In terms of the aspect ratio, fans of Body Bags will know that the television version of course aired in a 1.33:1 aspect ratio. There has sometimes been confusion about the morphing of 1.33:1 to 1.78:1 (and vice versa) and there is a passing reference to the framing issues during one portion of the commentary. Though the comments are somewhat ambiguous, it sounded to me like this was filmed with both aspect ratios being kept in mind (it's mentioned that they were trying to keep especially gruesome information out of the frame no matter which aspect ratio was utilized, which is kind of funny, considering what's left) in the so-called open matte technique which was popular before the advent of flatscreen televisions and the popularization of the 1.78:1 aspect ratio. While that obviously means there will still be less information at the top and bottom of the frame and more at the sides than in the original television version, it doesn't necessarily mean that the 1.78:1 aspect ratio is "wrong", and there are certainly no framing issue problems per se here to report.


Body Bags Blu-ray Movie, Audio Quality  4.0 of 5

Body Bags features both a DTS-HD Master Audio 2.0 and DTS-HD Master Audio 5.1 mix. The 5.1 mix isn't really overly showy in terms of its surround activity, limiting immersion mostly to the sometimes creepy score (co-written of course by Carpenter) and some good foley effects. There is significant boost in the low end on the 5.1 mix, which really helps some of the "startle" effects like the great cue that accompanies Craven's sudden entrance in The Gas Station. Dialogue is very cleanly presented and both tracks offer excellent fidelity, though the 2.0 track is mixed at a noticeably less aggressive overall amplitude than the 5.1 track.

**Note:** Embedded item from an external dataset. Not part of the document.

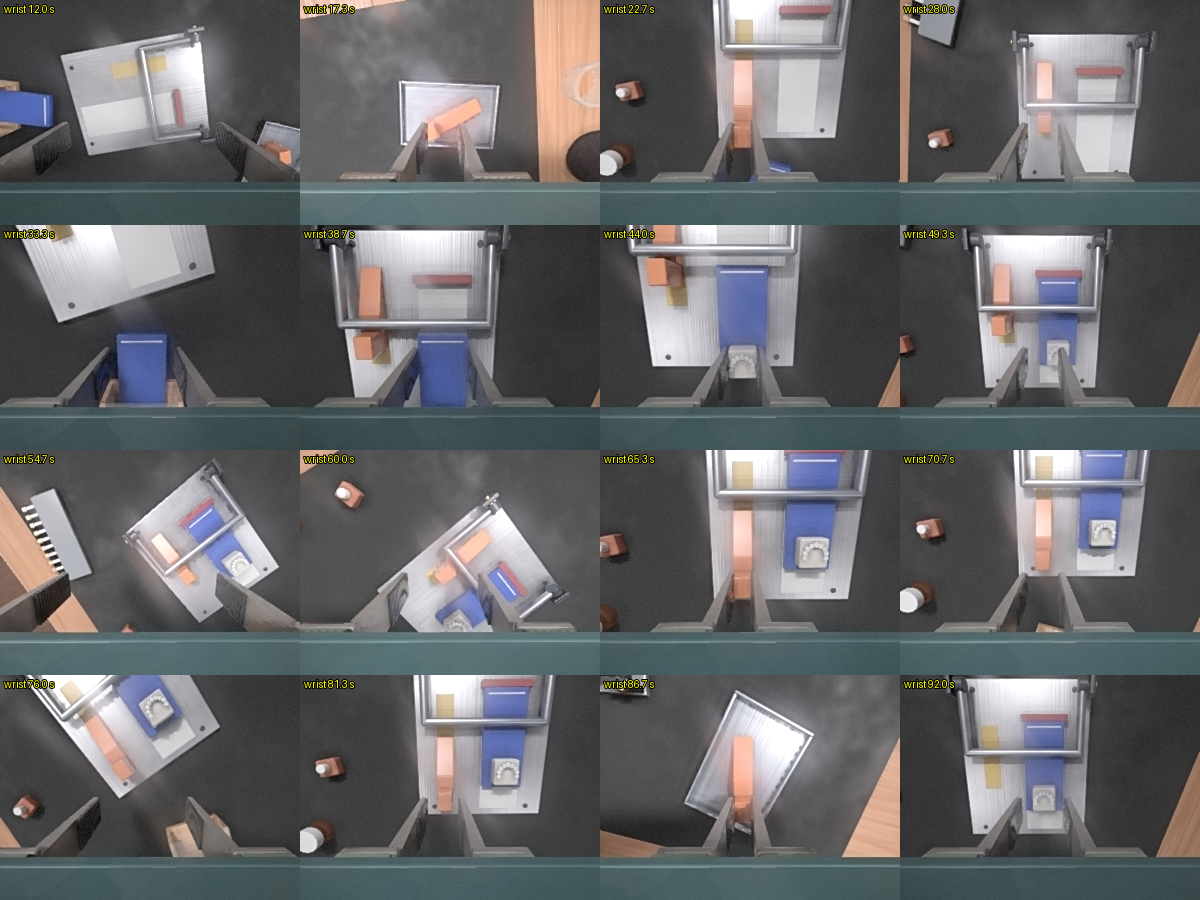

Body Bags Blu-ray Movie, Special Features and Extras  2.0 of 5

  • Unzipping Body Bags: Featurette with Cast and Crew Interviews (1080p; 20:08) is a fun and informative piece with Carpenter and his wife Sandy King (who co-produced), as well as some cast members like Carradine and Keach, discussing the genesis, shoot and legacy of Body Bags.

  • Trailer (1080p; 1:20)

  • Audio Commentary with Director John Carpenter, Producer Sandy King, and Actors Stacy Keach and Robert Carradine. These commentaries were evidently recorded separately, since Carpenter mentions having already done the Keach segment during the Carradine segment. Carpenter hosts the first two segments, getting some good reminiscences out of his two stars (the banter between Carradine and Carpenter is especially enjoyable). Justin Beahm hosts producer Sandy King on the third segment.


Body Bags Blu-ray Movie, Overall Score and Recommendation  4.0 of 5

Body Bags isn't especially innovative, and in fact the interstitials featuring Carpenter, while a lot of fun, are obviously extremely derivative of Tales from the Crypt. But all three of these segments have something to offer, and all three feature some nice creepy moments. It's also fun to play "spot the star", as there a number of nice cameos sprinkled throughout the three segments (not all of which have been mentioned above). This Blu-ray may not have the overwhelming number of fantastic supplements that Shout! has included on some other releases, but both video and audio quality are excellent, and this release comes Recommended.